On the 20th April 2009, The House of Commons Children, Schools and Families Committee, published a report on Looked-after Children which expressed concerns about ‘parenting by committee’ and championed the importance of ‘relationships’: ‘We believe that the greatest gains in reforming our care system are to be made in identifying and removing whatever barriers are obstructing the development of good personal relationships, and putting in place all possible means of supporting such relationships where they occur.’ (Page 27 para 29)

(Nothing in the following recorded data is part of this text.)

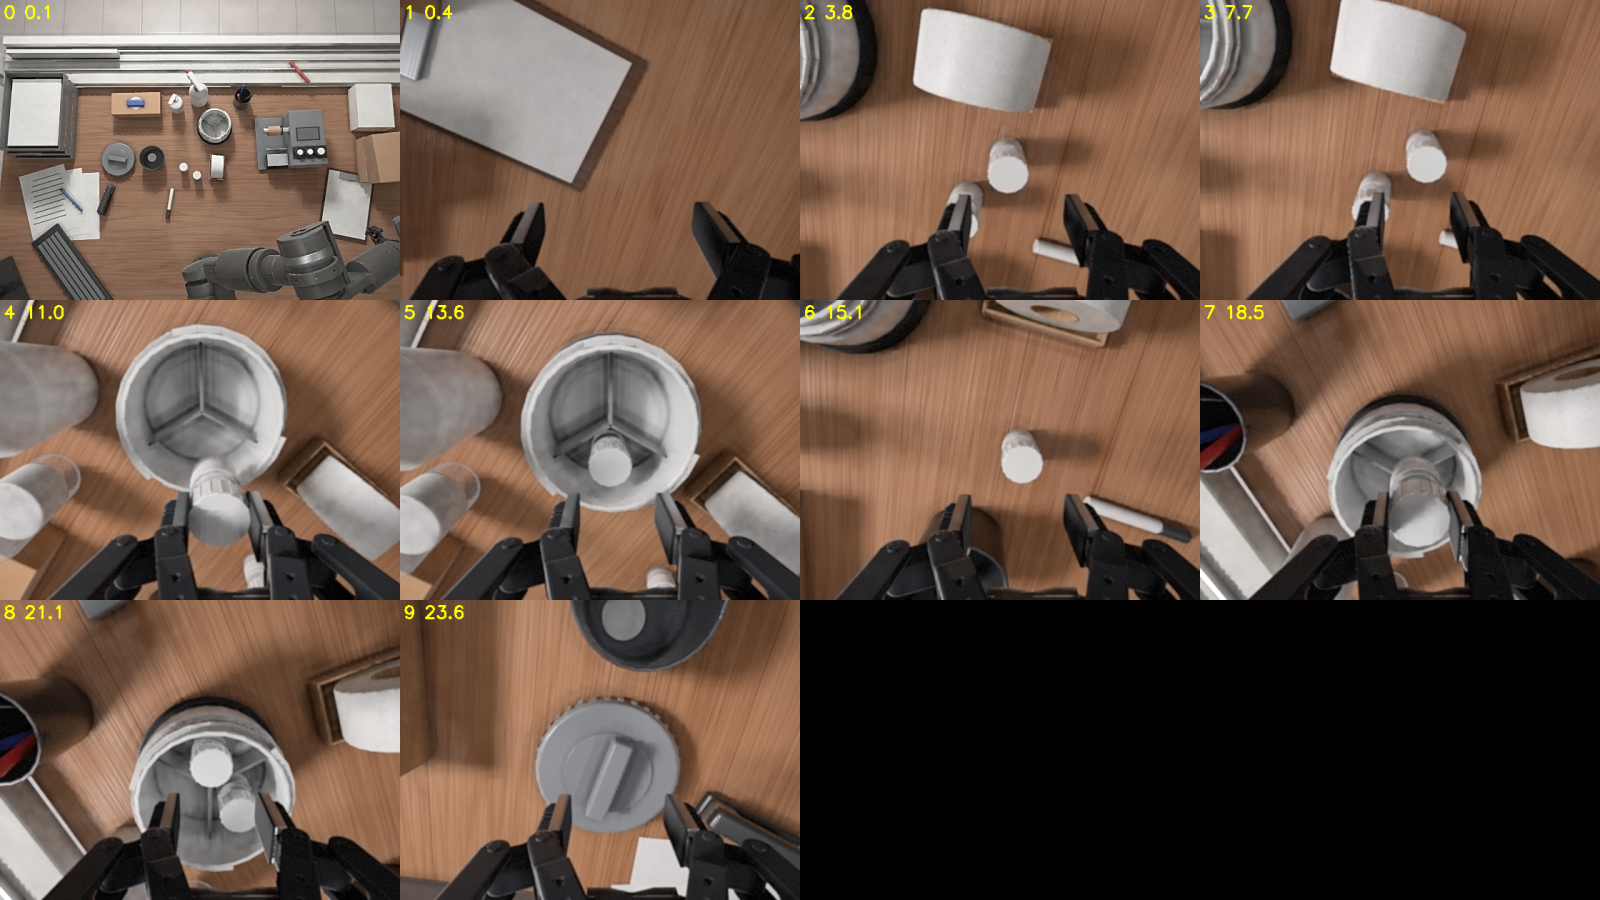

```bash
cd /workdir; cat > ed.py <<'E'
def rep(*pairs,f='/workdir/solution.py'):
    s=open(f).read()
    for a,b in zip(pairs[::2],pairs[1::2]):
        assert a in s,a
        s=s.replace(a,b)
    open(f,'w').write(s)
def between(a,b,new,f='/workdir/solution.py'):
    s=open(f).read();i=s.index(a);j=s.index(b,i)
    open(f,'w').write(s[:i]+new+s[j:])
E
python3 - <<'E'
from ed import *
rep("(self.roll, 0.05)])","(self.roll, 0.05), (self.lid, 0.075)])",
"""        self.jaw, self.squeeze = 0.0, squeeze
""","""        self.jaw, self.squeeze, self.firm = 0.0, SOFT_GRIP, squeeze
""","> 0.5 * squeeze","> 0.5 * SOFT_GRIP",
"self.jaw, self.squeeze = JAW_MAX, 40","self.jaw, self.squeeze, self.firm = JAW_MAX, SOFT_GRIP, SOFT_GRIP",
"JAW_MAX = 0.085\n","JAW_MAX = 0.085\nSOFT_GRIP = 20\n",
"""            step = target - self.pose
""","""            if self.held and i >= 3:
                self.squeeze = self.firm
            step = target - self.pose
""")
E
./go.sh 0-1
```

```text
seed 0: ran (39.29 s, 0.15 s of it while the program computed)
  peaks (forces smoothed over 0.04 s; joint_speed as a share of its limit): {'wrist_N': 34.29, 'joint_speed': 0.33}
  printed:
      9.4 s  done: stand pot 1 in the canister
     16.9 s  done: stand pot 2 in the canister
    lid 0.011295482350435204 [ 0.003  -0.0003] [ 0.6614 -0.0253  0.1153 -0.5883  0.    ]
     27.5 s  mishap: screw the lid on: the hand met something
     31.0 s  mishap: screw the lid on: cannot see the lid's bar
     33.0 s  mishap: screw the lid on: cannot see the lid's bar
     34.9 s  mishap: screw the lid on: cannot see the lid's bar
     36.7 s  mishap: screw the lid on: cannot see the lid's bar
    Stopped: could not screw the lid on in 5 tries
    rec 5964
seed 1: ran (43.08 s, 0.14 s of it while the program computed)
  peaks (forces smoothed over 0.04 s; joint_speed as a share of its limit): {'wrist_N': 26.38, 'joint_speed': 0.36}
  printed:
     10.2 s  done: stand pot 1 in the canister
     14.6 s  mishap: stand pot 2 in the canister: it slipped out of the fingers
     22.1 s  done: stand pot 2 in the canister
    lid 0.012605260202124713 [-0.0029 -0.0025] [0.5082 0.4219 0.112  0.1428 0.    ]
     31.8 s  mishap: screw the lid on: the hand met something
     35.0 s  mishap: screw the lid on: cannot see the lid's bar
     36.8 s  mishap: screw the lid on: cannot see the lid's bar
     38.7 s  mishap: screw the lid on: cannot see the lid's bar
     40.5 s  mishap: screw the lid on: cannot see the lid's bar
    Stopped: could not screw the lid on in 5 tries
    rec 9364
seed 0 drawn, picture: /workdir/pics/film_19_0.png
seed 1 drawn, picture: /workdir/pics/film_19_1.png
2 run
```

Unfortunately, the report failed to identify that the most important relationship for a ‘looked after’ child or young person, is the one that they have with the adult responsible for their care. Children need adults who are sensitive to their needs, are able to set boundaries and who are willing and able to make a commitment, in short, a parenting relationship, not another ‘best friend’ ‘social worker’ ‘teacher’ or ‘psychologist’ but someone who will act as a good parent.
Now we need that explanation of what we mean by ‘good parenting’. Many years of research by psychologist Diana Baumrind, identified which ‘parenting styles’ lead to long-term positive life outcomes. Unlike the government’s targets of several GCSE passes, Baumrind considered more practical life outcomes, like survival into adulthood, avoiding drugs, prostitution, and prison.
Parenting style’ refers to a combination of parental control and expectations for the child’s learning and behaviour (demanding-ness) together with sensitivity to the child’s needs (responsiveness). Baumrind identified four different parenting styles:
- Authoritative: the parenting style which leads to the most successful life outcomes. Combining parental demands, control and setting clear boundaries and expectations with a high level of sensitivity and interest in the child
- Authoritarian: High on demands, control and expectations but low on sensitivity to and interest in the child.
- Over-indulgent: Low on demands, control and expectations, but high on sensitivity and interest in the child.
- Neglectful: Low on demands, control, expectations, and low in sensitivity and interest in the child.
Having correctly identified that relationships are key, the Select Committee went in search of outstanding practice, they visited Denmark and reported on the excellent work and positive outcomes that are being achieved with looked after children and families. Perhaps the answer to professionalising childcare can be found in the three-and-a-half year degree-level course leading to qualified ‘social pedagogues.’